Birth Control: Endocrine Disrupting Drugs

The first ‘hormonal’ birth control pills were developed in the 1950’s, in an attempt to use recent advances in understanding of the role of the steroids in women’s fertility.

It had been discovered that the high levels of Progesterone produced during a pregnancy cause ovaries to take a vacation from their usual egg-making activities. It was also found that injecting Progesterone in non-pregnant rabbits caused their ovaries to vacation too, even though the Progesterone-injected rabbits weren’t actually pregnant.

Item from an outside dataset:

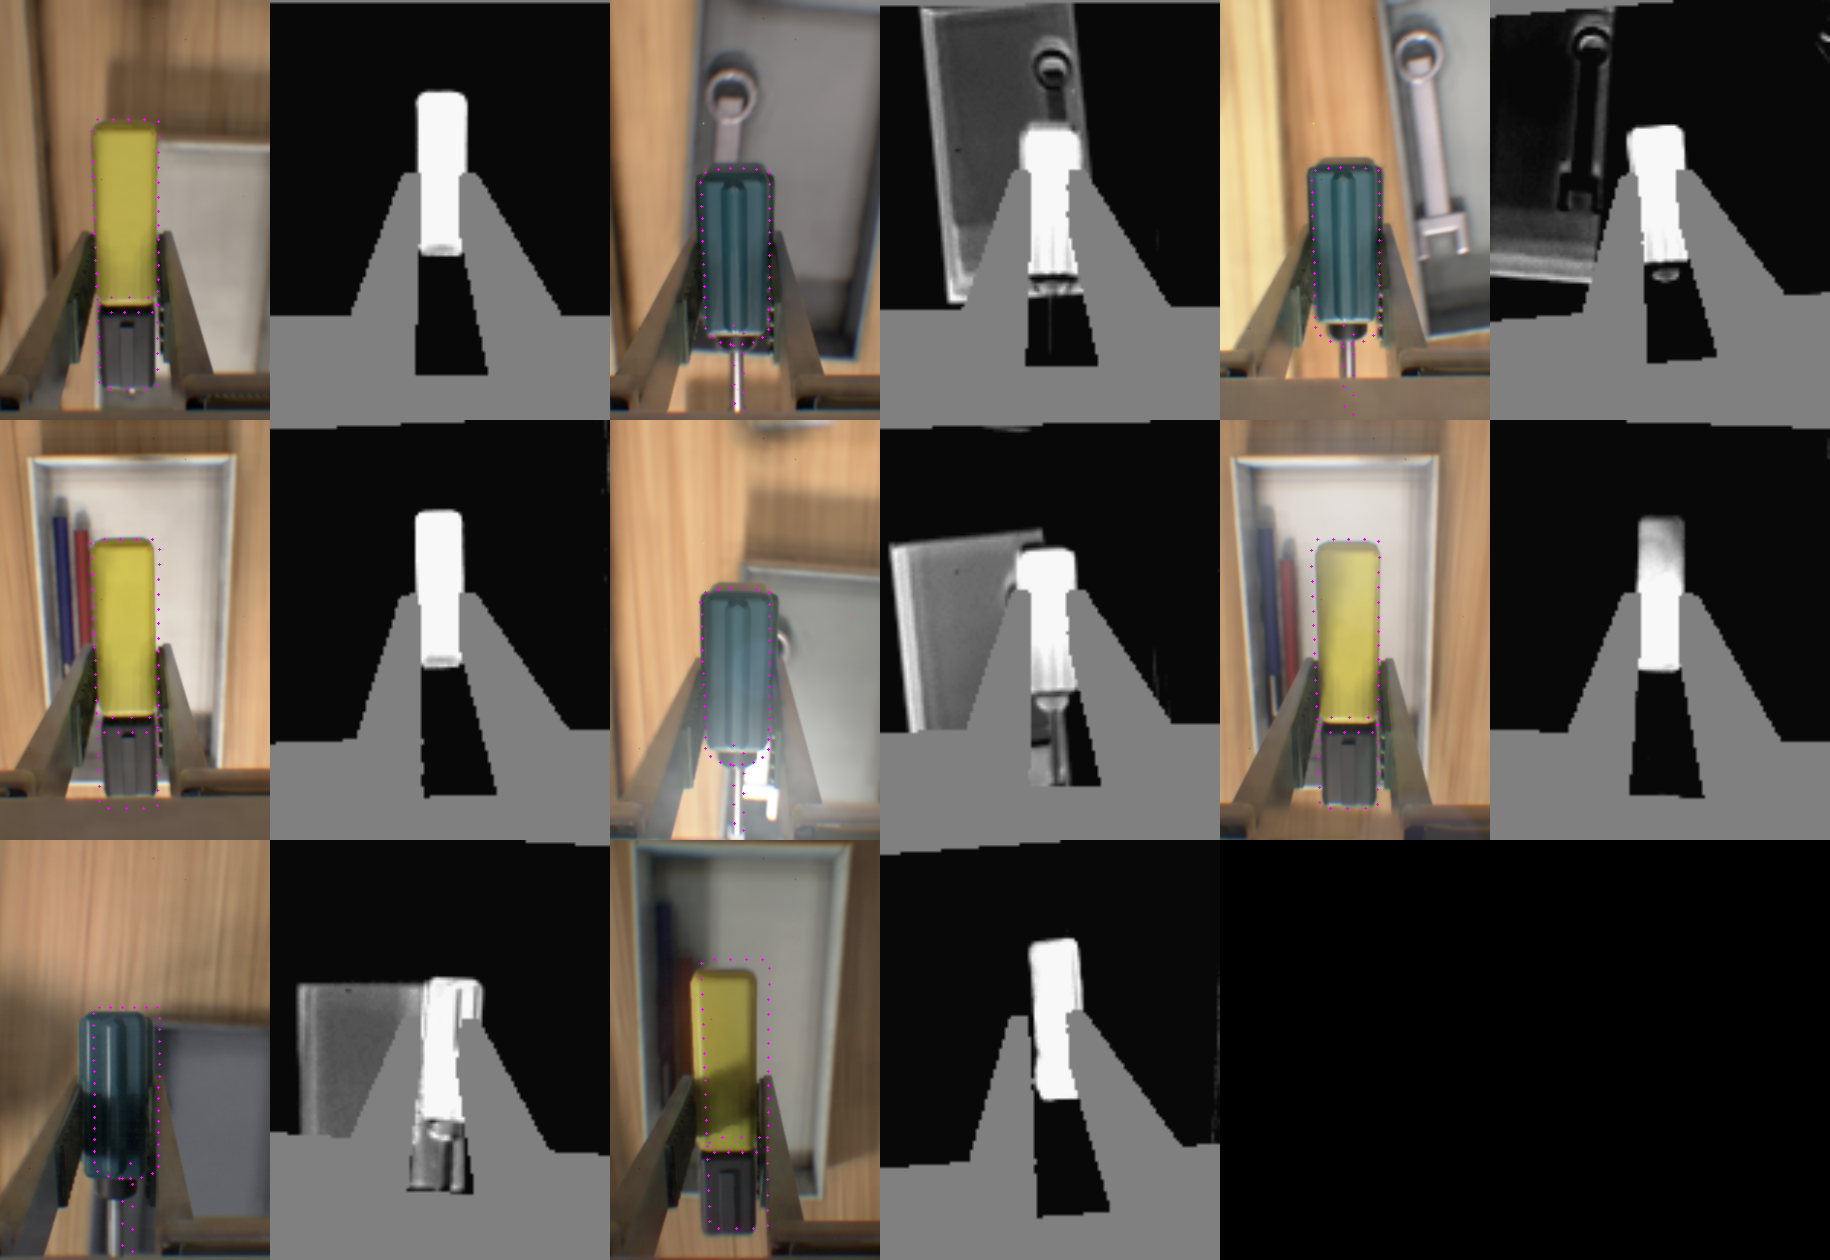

Those first birth control researchers first attempted to use tablets made with Progesterone USP to stop human females from ovulating. But this strategy took mega-doses of Progesterone USP ($$$), and didn’t reliably suppress ovulation in the first month. (THIS PROBLEM WAS SOLVED IN THE 1970’s, BUT THE DRUG INDUSTRY DOESN’T CARE.)

So they did what any scientist would do, and asked the chemists for other, similar substances to test. These substances were screened in mice (“if the chemical kills the mouse, do NOT test in humans”). Eventually the first birth control pills reached the market, and people everywhere celebrated the new-found ability to make pregnancy a choice, instead of an inevitability.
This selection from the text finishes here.